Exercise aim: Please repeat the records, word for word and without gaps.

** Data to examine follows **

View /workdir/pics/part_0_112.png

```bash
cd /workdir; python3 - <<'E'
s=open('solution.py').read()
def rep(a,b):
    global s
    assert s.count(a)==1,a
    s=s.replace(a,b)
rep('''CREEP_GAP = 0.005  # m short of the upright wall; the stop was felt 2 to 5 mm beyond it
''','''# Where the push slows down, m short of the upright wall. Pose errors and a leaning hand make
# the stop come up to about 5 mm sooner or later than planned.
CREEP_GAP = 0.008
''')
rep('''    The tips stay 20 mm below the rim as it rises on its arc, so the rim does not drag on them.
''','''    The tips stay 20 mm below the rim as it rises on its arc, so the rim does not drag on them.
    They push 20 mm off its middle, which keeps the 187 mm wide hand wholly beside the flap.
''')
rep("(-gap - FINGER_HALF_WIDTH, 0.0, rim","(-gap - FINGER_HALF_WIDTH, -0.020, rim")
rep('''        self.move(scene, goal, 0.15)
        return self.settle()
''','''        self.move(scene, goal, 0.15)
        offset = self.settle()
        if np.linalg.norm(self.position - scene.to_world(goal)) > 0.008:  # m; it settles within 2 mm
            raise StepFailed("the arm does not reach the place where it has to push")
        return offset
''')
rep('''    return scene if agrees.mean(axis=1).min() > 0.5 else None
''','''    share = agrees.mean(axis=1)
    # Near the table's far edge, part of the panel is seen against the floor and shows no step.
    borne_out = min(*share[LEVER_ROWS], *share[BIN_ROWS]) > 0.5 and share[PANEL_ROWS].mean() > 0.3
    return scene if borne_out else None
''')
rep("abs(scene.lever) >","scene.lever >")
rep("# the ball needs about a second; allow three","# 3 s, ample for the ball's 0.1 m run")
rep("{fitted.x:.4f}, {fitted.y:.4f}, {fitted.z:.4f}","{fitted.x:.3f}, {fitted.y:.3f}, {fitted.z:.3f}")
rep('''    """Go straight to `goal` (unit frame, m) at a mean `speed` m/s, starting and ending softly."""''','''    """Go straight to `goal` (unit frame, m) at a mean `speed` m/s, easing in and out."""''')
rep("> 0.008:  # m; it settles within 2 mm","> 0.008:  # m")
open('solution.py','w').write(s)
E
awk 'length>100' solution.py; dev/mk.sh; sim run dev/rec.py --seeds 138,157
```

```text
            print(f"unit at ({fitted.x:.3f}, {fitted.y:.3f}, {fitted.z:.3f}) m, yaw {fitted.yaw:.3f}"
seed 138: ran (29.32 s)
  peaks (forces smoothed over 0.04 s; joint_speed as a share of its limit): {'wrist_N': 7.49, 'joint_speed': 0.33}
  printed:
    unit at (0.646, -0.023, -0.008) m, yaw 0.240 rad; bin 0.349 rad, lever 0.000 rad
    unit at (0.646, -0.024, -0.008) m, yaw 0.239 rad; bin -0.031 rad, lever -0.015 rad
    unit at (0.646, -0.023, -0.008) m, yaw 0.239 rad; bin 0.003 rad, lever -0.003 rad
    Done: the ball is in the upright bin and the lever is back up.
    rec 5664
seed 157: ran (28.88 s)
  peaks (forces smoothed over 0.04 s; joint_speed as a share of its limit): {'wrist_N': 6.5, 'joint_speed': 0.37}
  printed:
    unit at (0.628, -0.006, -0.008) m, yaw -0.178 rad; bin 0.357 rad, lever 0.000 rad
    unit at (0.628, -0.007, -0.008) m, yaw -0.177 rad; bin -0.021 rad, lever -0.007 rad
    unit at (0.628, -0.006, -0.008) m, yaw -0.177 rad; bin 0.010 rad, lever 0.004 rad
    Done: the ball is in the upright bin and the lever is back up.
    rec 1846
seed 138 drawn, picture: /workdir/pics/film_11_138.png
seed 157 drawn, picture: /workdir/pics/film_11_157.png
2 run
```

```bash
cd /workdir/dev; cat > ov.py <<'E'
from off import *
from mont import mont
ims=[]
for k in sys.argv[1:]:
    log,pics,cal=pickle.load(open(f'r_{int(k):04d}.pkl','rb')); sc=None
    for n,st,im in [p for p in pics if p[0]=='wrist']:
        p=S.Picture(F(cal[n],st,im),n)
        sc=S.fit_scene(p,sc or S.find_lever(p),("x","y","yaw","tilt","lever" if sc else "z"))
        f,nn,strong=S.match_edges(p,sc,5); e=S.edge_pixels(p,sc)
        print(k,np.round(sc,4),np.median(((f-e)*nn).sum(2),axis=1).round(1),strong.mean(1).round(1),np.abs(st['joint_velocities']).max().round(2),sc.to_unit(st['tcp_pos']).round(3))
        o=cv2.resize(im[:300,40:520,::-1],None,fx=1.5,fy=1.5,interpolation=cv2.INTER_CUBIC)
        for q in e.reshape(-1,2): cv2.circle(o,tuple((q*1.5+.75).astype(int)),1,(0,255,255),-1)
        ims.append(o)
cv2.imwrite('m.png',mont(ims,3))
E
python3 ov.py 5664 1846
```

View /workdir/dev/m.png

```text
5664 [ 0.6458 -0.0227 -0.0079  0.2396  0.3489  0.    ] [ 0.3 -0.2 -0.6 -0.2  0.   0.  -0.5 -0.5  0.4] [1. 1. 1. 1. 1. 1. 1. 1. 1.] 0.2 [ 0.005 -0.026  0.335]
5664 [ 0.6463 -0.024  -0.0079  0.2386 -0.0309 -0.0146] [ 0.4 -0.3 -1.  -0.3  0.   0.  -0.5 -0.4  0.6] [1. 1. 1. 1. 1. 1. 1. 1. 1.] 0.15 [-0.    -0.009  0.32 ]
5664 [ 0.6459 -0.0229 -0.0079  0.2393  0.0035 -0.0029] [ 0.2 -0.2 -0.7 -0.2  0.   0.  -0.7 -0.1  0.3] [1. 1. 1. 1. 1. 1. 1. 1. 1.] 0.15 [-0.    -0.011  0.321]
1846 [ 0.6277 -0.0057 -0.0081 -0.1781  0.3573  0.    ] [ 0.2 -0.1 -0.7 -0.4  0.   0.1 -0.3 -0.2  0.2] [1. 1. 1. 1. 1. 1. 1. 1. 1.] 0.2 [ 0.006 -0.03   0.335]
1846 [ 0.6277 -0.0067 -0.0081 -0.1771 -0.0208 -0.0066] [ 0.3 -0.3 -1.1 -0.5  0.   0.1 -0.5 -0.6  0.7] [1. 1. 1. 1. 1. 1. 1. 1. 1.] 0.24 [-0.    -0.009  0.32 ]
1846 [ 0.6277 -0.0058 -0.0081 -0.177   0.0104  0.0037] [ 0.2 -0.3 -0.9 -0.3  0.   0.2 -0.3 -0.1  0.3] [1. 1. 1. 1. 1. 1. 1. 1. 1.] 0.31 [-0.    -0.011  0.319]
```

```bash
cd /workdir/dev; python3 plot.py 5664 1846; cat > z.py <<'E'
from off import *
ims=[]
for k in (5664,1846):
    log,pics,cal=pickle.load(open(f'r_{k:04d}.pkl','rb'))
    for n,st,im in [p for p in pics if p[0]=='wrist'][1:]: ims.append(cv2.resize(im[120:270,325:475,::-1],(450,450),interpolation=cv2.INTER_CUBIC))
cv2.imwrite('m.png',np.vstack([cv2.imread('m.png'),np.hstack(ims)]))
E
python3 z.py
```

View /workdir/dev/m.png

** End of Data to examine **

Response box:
View /workdir/pics/part_0_112.png

```bash
cd /workdir; python3 - <<'E'
s=open('solution.py').read()
def rep(a,b):
    global s
    assert s.count(a)==1,a
    s=s.replace(a,b)
rep('''CREEP_GAP = 0.005  # m short of the upright wall; the stop was felt 2 to 5 mm beyond it
''','''# Where the push slows down, m short of the upright wall. Pose errors and a leaning hand make
# the stop come up to about 5 mm sooner or later than planned.
CREEP_GAP = 0.008
''')
rep('''    The tips stay 20 mm below the rim as it rises on its arc, so the rim does not drag on them.
''','''    The tips stay 20 mm below the rim as it rises on its arc, so the rim does not drag on them.
    They push 20 mm off its middle, which keeps the 187 mm wide hand wholly beside the flap.
''')
rep("(-gap - FINGER_HALF_WIDTH, 0.0, rim","(-gap - FINGER_HALF_WIDTH, -0.020, rim")
rep('''        self.move(scene, goal, 0.15)
        return self.settle()
''','''        self.move(scene, goal, 0.15)
        offset = self.settle()
        if np.linalg.norm(self.position - scene.to_world(goal)) > 0.008:  # m; it settles within 2 mm
            raise StepFailed("the arm does not reach the place where it has to push")
        return offset
''')
rep('''    return scene if agrees.mean(axis=1).min() > 0.5 else None
''','''    share = agrees.mean(axis=1)
    # Near the table's far edge, part of the panel is seen against the floor and shows no step.
    borne_out = min(*share[LEVER_ROWS], *share[BIN_ROWS]) > 0.5 and share[PANEL_ROWS].mean() > 0.3
    return scene if borne_out else None
''')
rep("abs(scene.lever) >","scene.lever >")
rep("# the ball needs about a second; allow three","# 3 s, ample for the ball's 0.1 m run")
rep("{fitted.x:.4f}, {fitted.y:.4f}, {fitted.z:.4f}","{fitted.x:.3f}, {fitted.y:.3f}, {fitted.z:.3f}")
rep('''    """Go straight to `goal` (unit frame, m) at a mean `speed` m/s, starting and ending softly."""''','''    """Go straight to `goal` (unit frame, m) at a mean `speed` m/s, easing in and out."""''')
rep("> 0.008:  # m; it settles within 2 mm","> 0.008:  # m")
open('solution.py','w').write(s)
E
awk 'length>100' solution.py; dev/mk.sh; sim run dev/rec.py --seeds 138,157
```

```text
            print(f"unit at ({fitted.x:.3f}, {fitted.y:.3f}, {fitted.z:.3f}) m, yaw {fitted.yaw:.3f}"
seed 138: ran (29.32 s)
  peaks (forces smoothed over 0.04 s; joint_speed as a share of its limit): {'wrist_N': 7.49, 'joint_speed': 0.33}
  printed:
    unit at (0.646, -0.023, -0.008) m, yaw 0.240 rad; bin 0.349 rad, lever 0.000 rad
    unit at (0.646, -0.024, -0.008) m, yaw 0.239 rad; bin -0.031 rad, lever -0.015 rad
    unit at (0.646, -0.023, -0.008) m, yaw 0.239 rad; bin 0.003 rad, lever -0.003 rad
    Done: the ball is in the upright bin and the lever is back up.
    rec 5664
seed 157: ran (28.88 s)
  peaks (forces smoothed over 0.04 s; joint_speed as a share of its limit): {'wrist_N': 6.5, 'joint_speed': 0.37}
  printed:
    unit at (0.628, -0.006, -0.008) m, yaw -0.178 rad; bin 0.357 rad, lever 0.000 rad
    unit at (0.628, -0.007, -0.008) m, yaw -0.177 rad; bin -0.021 rad, lever -0.007 rad
    unit at (0.628, -0.006, -0.008) m, yaw -0.177 rad; bin 0.010 rad, lever 0.004 rad
    Done: the ball is in the upright bin and the lever is back up.
    rec 1846
seed 138 drawn, picture: /workdir/pics/film_11_138.png
seed 157 drawn, picture: /workdir/pics/film_11_157.png
2 run
```

```bash
cd /workdir/dev; cat > ov.py <<'E'
from off import *
from mont import mont
ims=[]
for k in sys.argv[1:]:
    log,pics,cal=pickle.load(open(f'r_{int(k):04d}.pkl','rb')); sc=None
    for n,st,im in [p for p in pics if p[0]=='wrist']:
        p=S.Picture(F(cal[n],st,im),n)
        sc=S.fit_scene(p,sc or S.find_lever(p),("x","y","yaw","tilt","lever" if sc else "z"))
        f,nn,strong=S.match_edges(p,sc,5); e=S.edge_pixels(p,sc)
        print(k,np.round(sc,4),np.median(((f-e)*nn).sum(2),axis=1).round(1),strong.mean(1).round(1),np.abs(st['joint_velocities']).max().round(2),sc.to_unit(st['tcp_pos']).round(3))
        o=cv2.resize(im[:300,40:520,::-1],None,fx=1.5,fy=1.5,interpolation=cv2.INTER_CUBIC)
        for q in e.reshape(-1,2): cv2.circle(o,tuple((q*1.5+.75).astype(int)),1,(0,255,255),-1)
        ims.append(o)
cv2.imwrite('m.png',mont(ims,3))
E
python3 ov.py 5664 1846
```

View /workdir/dev/m.png

```text
5664 [ 0.6458 -0.0227 -0.0079  0.2396  0.3489  0.    ] [ 0.3 -0.2 -0.6 -0.2  0.   0.  -0.5 -0.5  0.4] [1. 1. 1. 1. 1. 1. 1. 1. 1.] 0.2 [ 0.005 -0.026  0.335]
5664 [ 0.6463 -0.024  -0.0079  0.2386 -0.0309 -0.0146] [ 0.4 -0.3 -1.  -0.3  0.   0.  -0.5 -0.4  0.6] [1. 1. 1. 1. 1. 1. 1. 1. 1.] 0.15 [-0.    -0.009  0.32 ]
5664 [ 0.6459 -0.0229 -0.0079  0.2393  0.0035 -0.0029] [ 0.2 -0.2 -0.7 -0.2  0.   0.  -0.7 -0.1  0.3] [1. 1. 1. 1. 1. 1. 1. 1. 1.] 0.15 [-0.    -0.011  0.321]
1846 [ 0.6277 -0.0057 -0.0081 -0.1781  0.3573  0.    ] [ 0.2 -0.1 -0.7 -0.4  0.   0.1 -0.3 -0.2  0.2] [1. 1. 1. 1. 1. 1. 1. 1. 1.] 0.2 [ 0.006 -0.03   0.335]
1846 [ 0.6277 -0.0067 -0.0081 -0.1771 -0.0208 -0.0066] [ 0.3 -0.3 -1.1 -0.5  0.   0.1 -0.5 -0.6  0.7] [1. 1. 1. 1. 1. 1. 1. 1. 1.] 0.24 [-0.    -0.009  0.32 ]
1846 [ 0.6277 -0.0058 -0.0081 -0.177   0.0104  0.0037] [ 0.2 -0.3 -0.9 -0.3  0.   0.2 -0.3 -0.1  0.3] [1. 1. 1. 1. 1. 1. 1. 1. 1.] 0.31 [-0.    -0.011  0.319]
```

```bash
cd /workdir/dev; python3 plot.py 5664 1846; cat > z.py <<'E'
from off import *
ims=[]
for k in (5664,1846):
    log,pics,cal=pickle.load(open(f'r_{k:04d}.pkl','rb'))
    for n,st,im in [p for p in pics if p[0]=='wrist'][1:]: ims.append(cv2.resize(im[120:270,325:475,::-1],(450,450),interpolation=cv2.INTER_CUBIC))
cv2.imwrite('m.png',np.vstack([cv2.imread('m.png'),np.hstack(ims)]))
E
python3 z.py
```

View /workdir/dev/m.png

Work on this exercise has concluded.